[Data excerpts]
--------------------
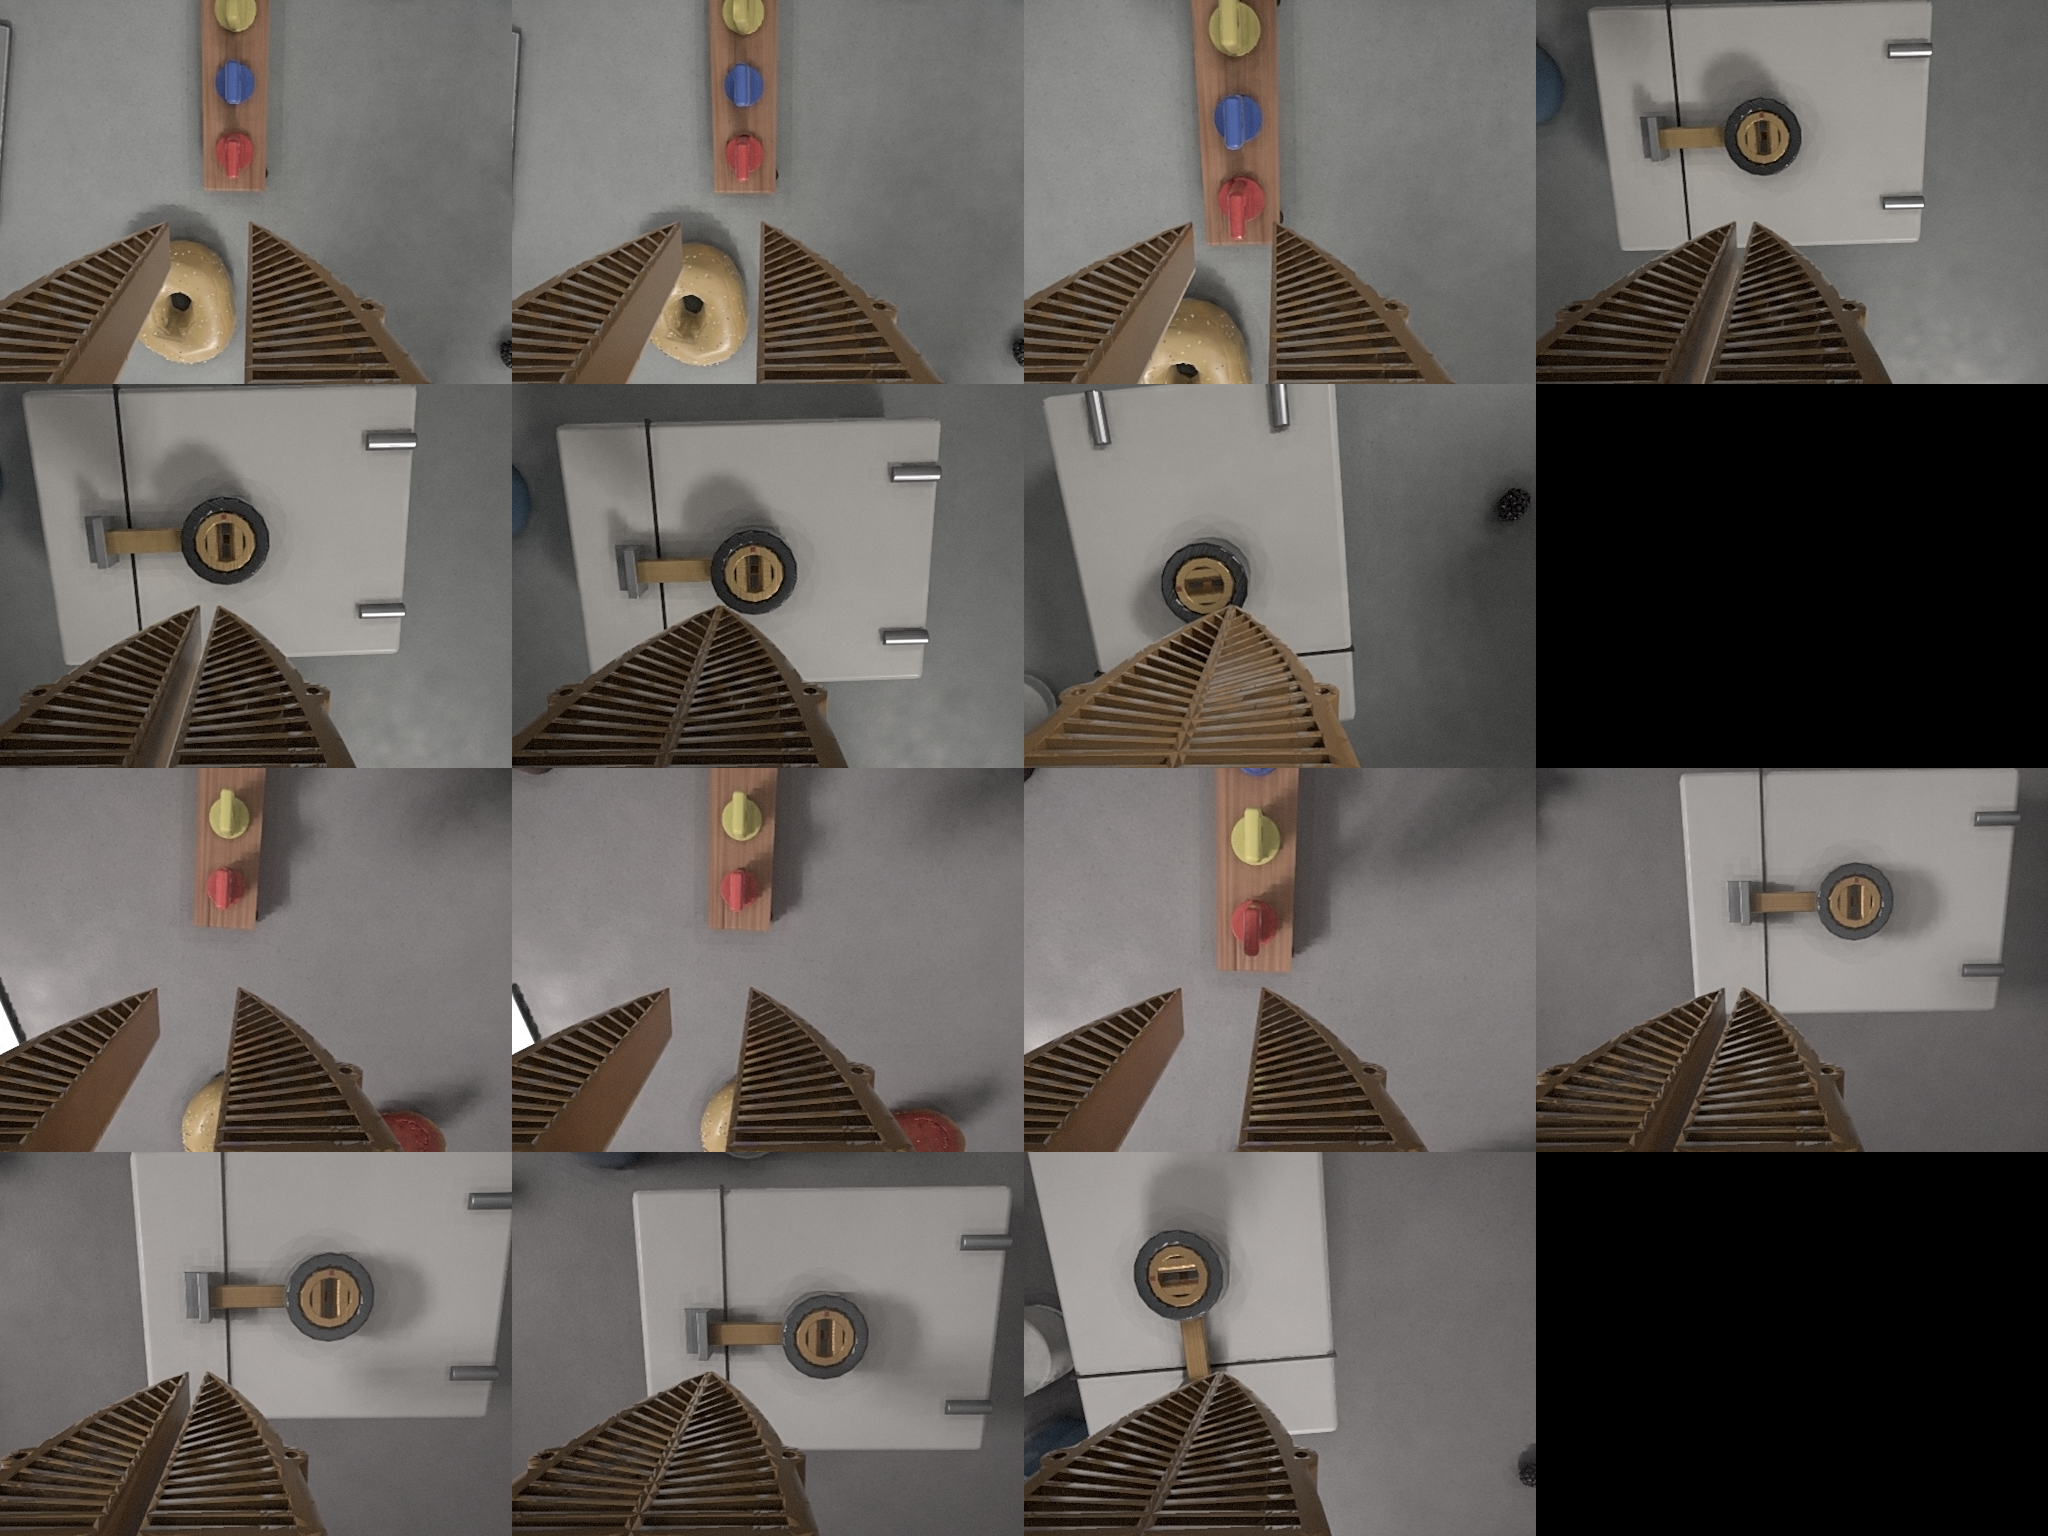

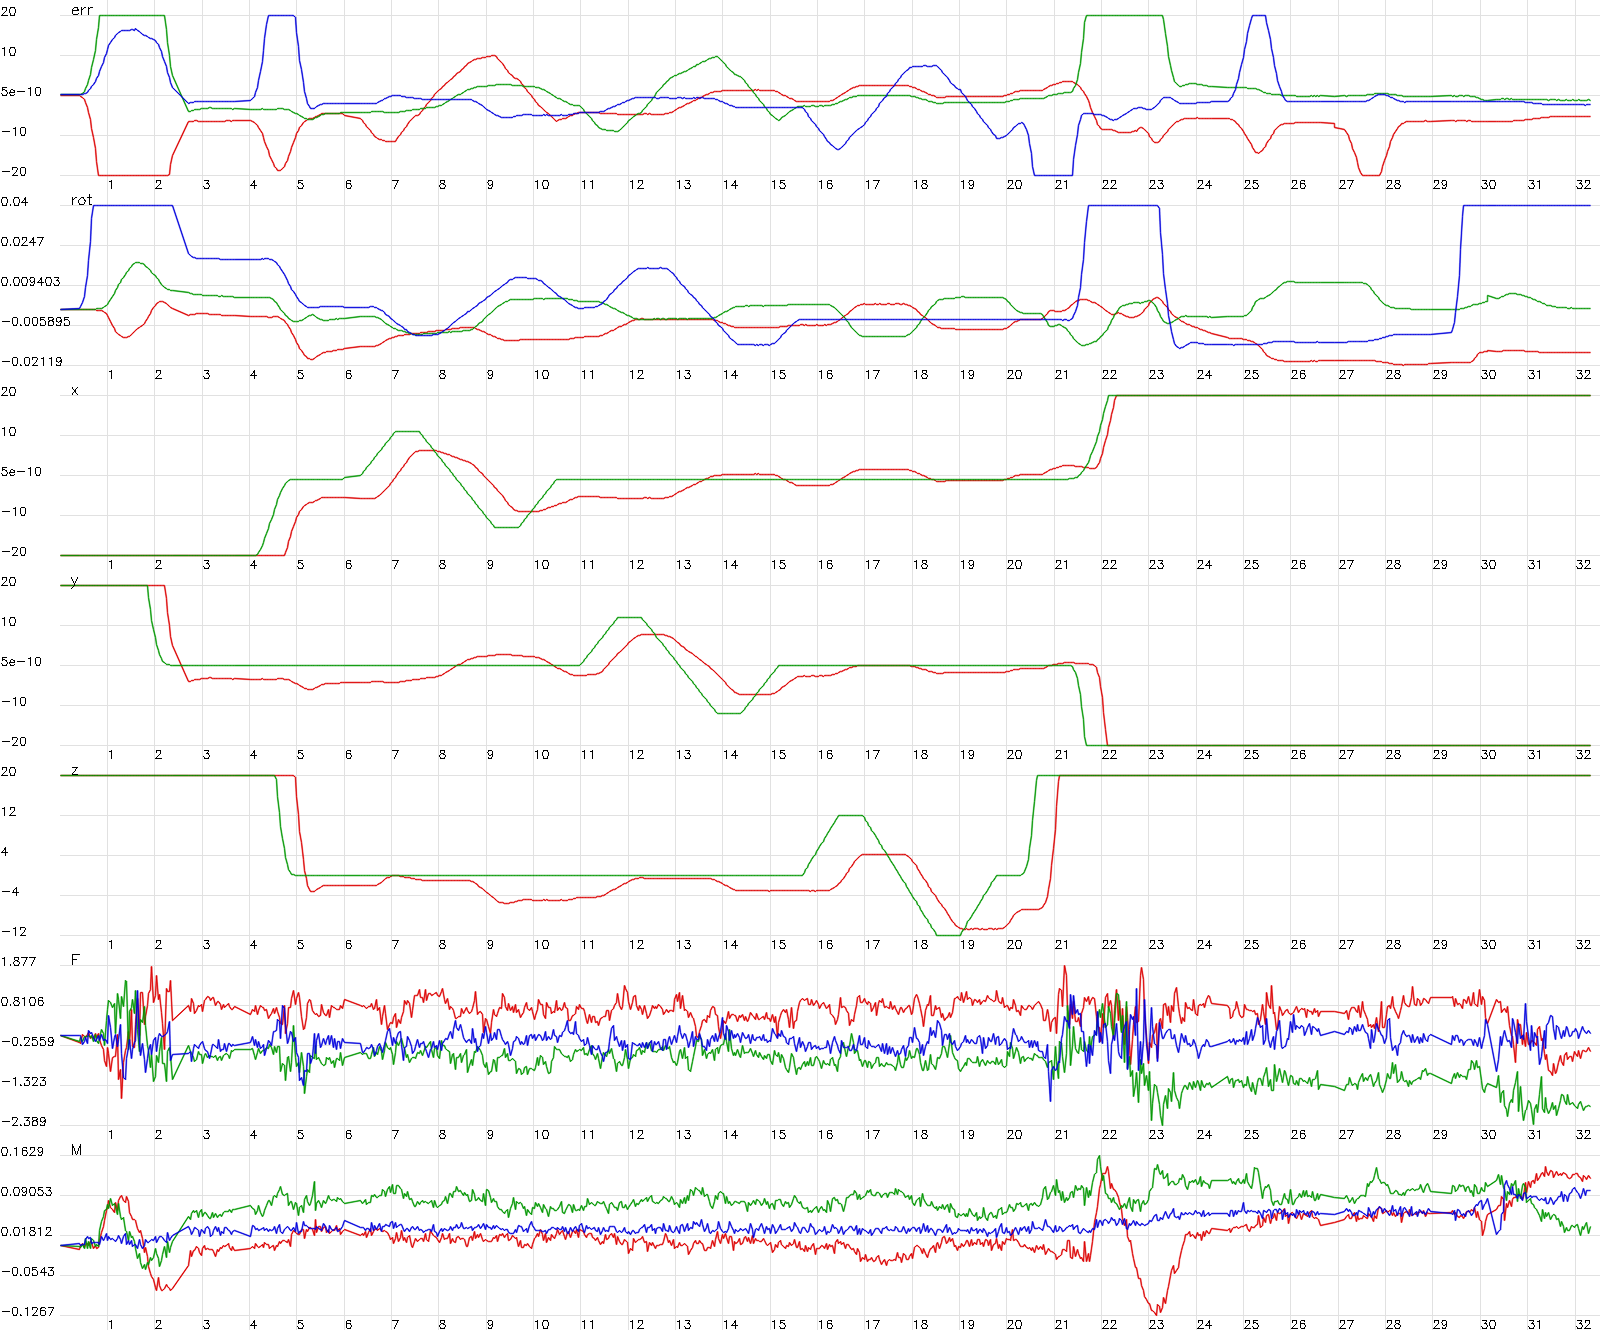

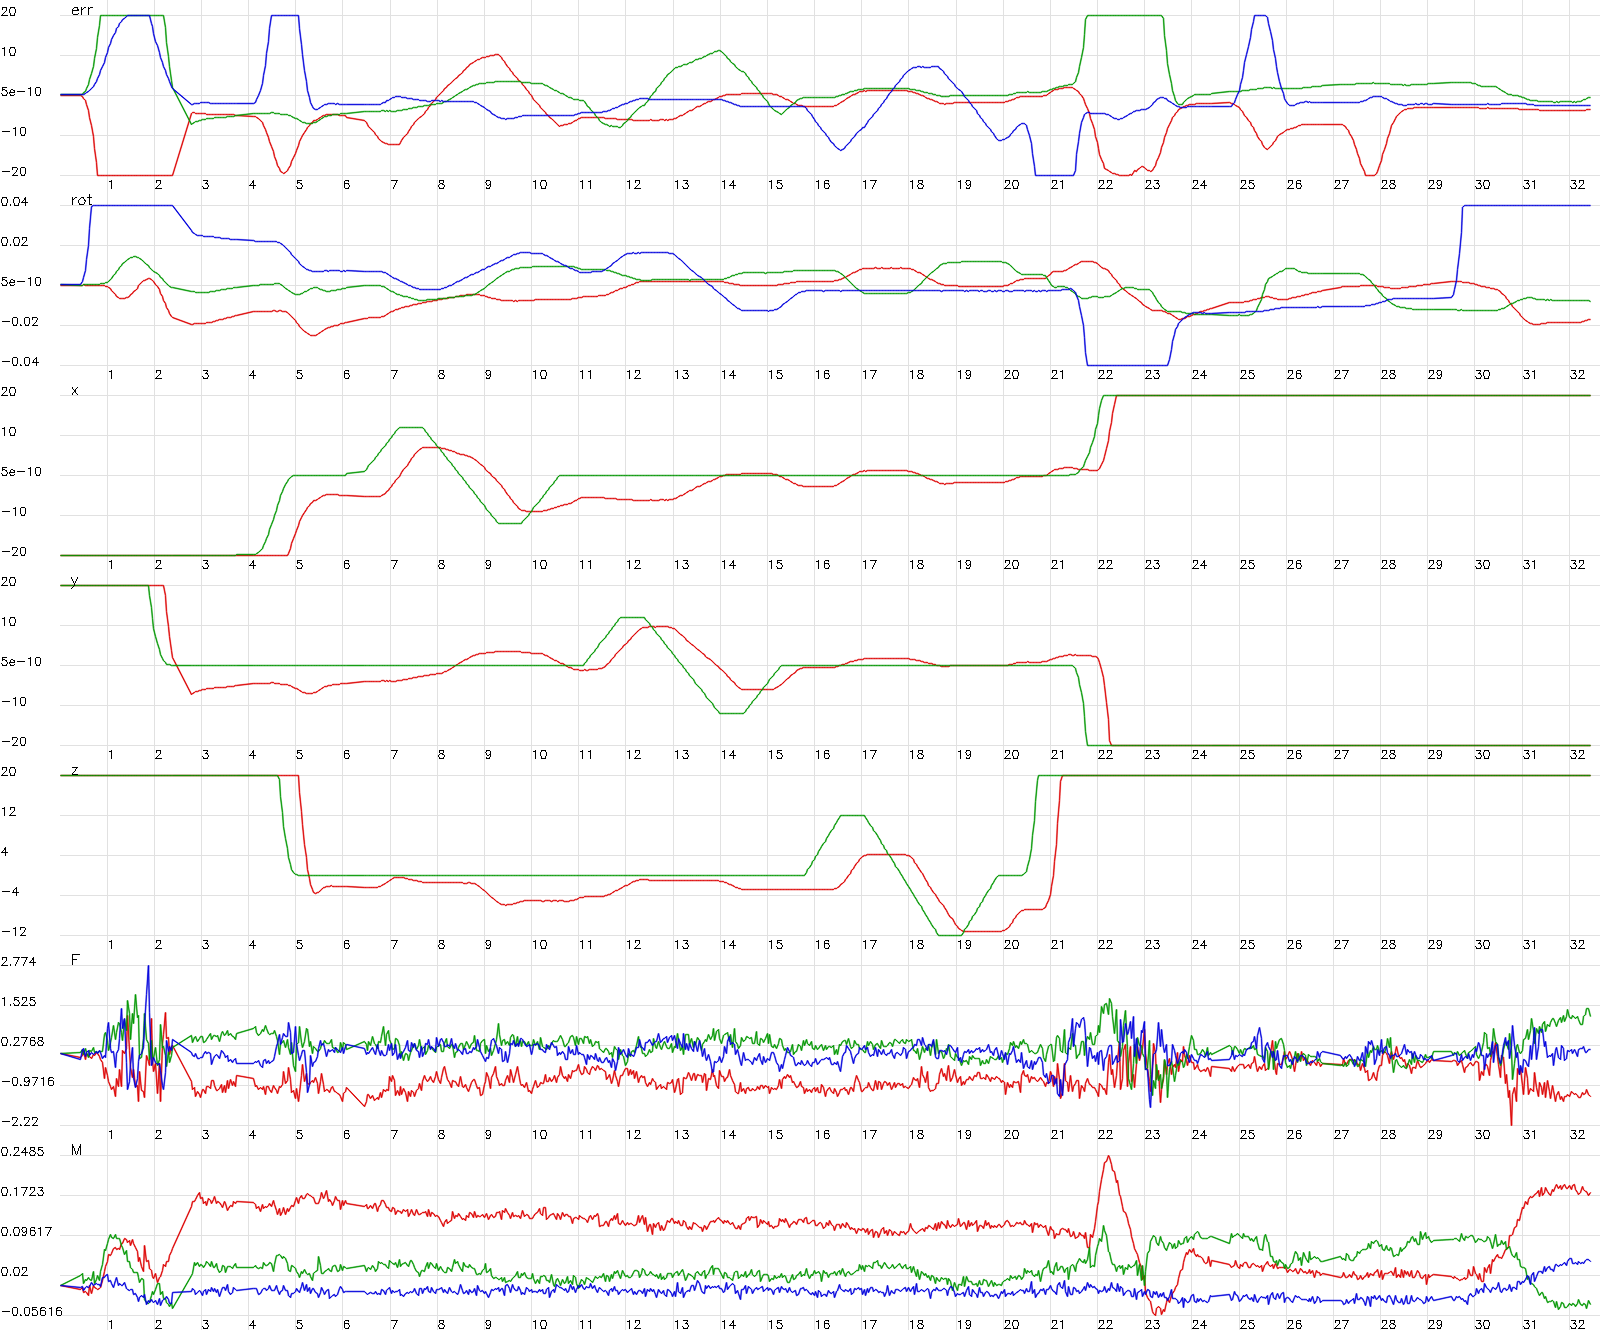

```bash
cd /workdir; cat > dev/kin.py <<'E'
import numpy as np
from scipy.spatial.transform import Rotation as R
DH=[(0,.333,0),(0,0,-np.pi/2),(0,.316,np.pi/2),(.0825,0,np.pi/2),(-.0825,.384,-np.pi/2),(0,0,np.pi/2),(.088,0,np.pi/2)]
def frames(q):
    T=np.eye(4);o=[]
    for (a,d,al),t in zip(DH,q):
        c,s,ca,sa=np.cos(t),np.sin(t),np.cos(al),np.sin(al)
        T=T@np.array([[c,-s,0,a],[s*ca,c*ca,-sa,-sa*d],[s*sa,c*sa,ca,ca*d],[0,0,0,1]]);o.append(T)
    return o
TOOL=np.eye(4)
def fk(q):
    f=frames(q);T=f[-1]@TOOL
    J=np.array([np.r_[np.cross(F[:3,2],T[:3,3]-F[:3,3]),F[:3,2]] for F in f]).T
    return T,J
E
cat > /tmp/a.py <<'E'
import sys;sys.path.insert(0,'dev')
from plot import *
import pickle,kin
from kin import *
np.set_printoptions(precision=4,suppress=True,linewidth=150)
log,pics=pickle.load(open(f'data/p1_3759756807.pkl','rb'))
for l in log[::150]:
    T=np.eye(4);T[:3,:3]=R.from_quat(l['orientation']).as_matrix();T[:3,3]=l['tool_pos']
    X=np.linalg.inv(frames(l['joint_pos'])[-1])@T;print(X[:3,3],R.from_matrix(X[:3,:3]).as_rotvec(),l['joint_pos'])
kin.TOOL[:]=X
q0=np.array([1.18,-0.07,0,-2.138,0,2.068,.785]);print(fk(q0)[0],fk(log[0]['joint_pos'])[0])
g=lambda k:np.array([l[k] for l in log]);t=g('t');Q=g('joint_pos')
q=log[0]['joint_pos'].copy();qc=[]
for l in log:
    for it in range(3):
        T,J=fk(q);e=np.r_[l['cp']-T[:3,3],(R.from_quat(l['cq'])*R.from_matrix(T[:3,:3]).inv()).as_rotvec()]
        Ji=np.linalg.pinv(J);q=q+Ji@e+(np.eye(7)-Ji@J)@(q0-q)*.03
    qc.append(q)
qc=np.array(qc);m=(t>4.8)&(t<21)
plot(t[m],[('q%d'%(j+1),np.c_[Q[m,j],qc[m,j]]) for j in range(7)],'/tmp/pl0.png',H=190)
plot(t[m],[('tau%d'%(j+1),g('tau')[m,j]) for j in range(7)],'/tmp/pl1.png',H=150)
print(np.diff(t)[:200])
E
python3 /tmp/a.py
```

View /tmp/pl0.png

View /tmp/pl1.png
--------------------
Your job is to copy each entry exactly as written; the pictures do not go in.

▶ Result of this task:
```bash
cd /workdir; cat > dev/kin.py <<'E'
import numpy as np
from scipy.spatial.transform import Rotation as R
DH=[(0,.333,0),(0,0,-np.pi/2),(0,.316,np.pi/2),(.0825,0,np.pi/2),(-.0825,.384,-np.pi/2),(0,0,np.pi/2),(.088,0,np.pi/2)]
def frames(q):
    T=np.eye(4);o=[]
    for (a,d,al),t in zip(DH,q):
        c,s,ca,sa=np.cos(t),np.sin(t),np.cos(al),np.sin(al)
        T=T@np.array([[c,-s,0,a],[s*ca,c*ca,-sa,-sa*d],[s*sa,c*sa,ca,ca*d],[0,0,0,1]]);o.append(T)
    return o
TOOL=np.eye(4)
def fk(q):
    f=frames(q);T=f[-1]@TOOL
    J=np.array([np.r_[np.cross(F[:3,2],T[:3,3]-F[:3,3]),F[:3,2]] for F in f]).T
    return T,J
E
cat > /tmp/a.py <<'E'
import sys;sys.path.insert(0,'dev')
from plot import *
import pickle,kin
from kin import *
np.set_printoptions(precision=4,suppress=True,linewidth=150)
log,pics=pickle.load(open(f'data/p1_3759756807.pkl','rb'))
for l in log[::150]:
    T=np.eye(4);T[:3,:3]=R.from_quat(l['orientation']).as_matrix();T[:3,3]=l['tool_pos']
    X=np.linalg.inv(frames(l['joint_pos'])[-1])@T;print(X[:3,3],R.from_matrix(X[:3,:3]).as_rotvec(),l['joint_pos'])
kin.TOOL[:]=X
q0=np.array([1.18,-0.07,0,-2.138,0,2.068,.785]);print(fk(q0)[0],fk(log[0]['joint_pos'])[0])
g=lambda k:np.array([l[k] for l in log]);t=g('t');Q=g('joint_pos')
q=log[0]['joint_pos'].copy();qc=[]
for l in log:
    for it in range(3):
        T,J=fk(q);e=np.r_[l['cp']-T[:3,3],(R.from_quat(l['cq'])*R.from_matrix(T[:3,:3]).inv()).as_rotvec()]
        Ji=np.linalg.pinv(J);q=q+Ji@e+(np.eye(7)-Ji@J)@(q0-q)*.03
    qc.append(q)
qc=np.array(qc);m=(t>4.8)&(t<21)
plot(t[m],[('q%d'%(j+1),np.c_[Q[m,j],qc[m,j]]) for j in range(7)],'/tmp/pl0.png',H=190)
plot(t[m],[('tau%d'%(j+1),g('tau')[m,j]) for j in range(7)],'/tmp/pl1.png',H=150)
print(np.diff(t)[:200])
E
python3 /tmp/a.py
```

View /tmp/pl0.png

View /tmp/pl1.png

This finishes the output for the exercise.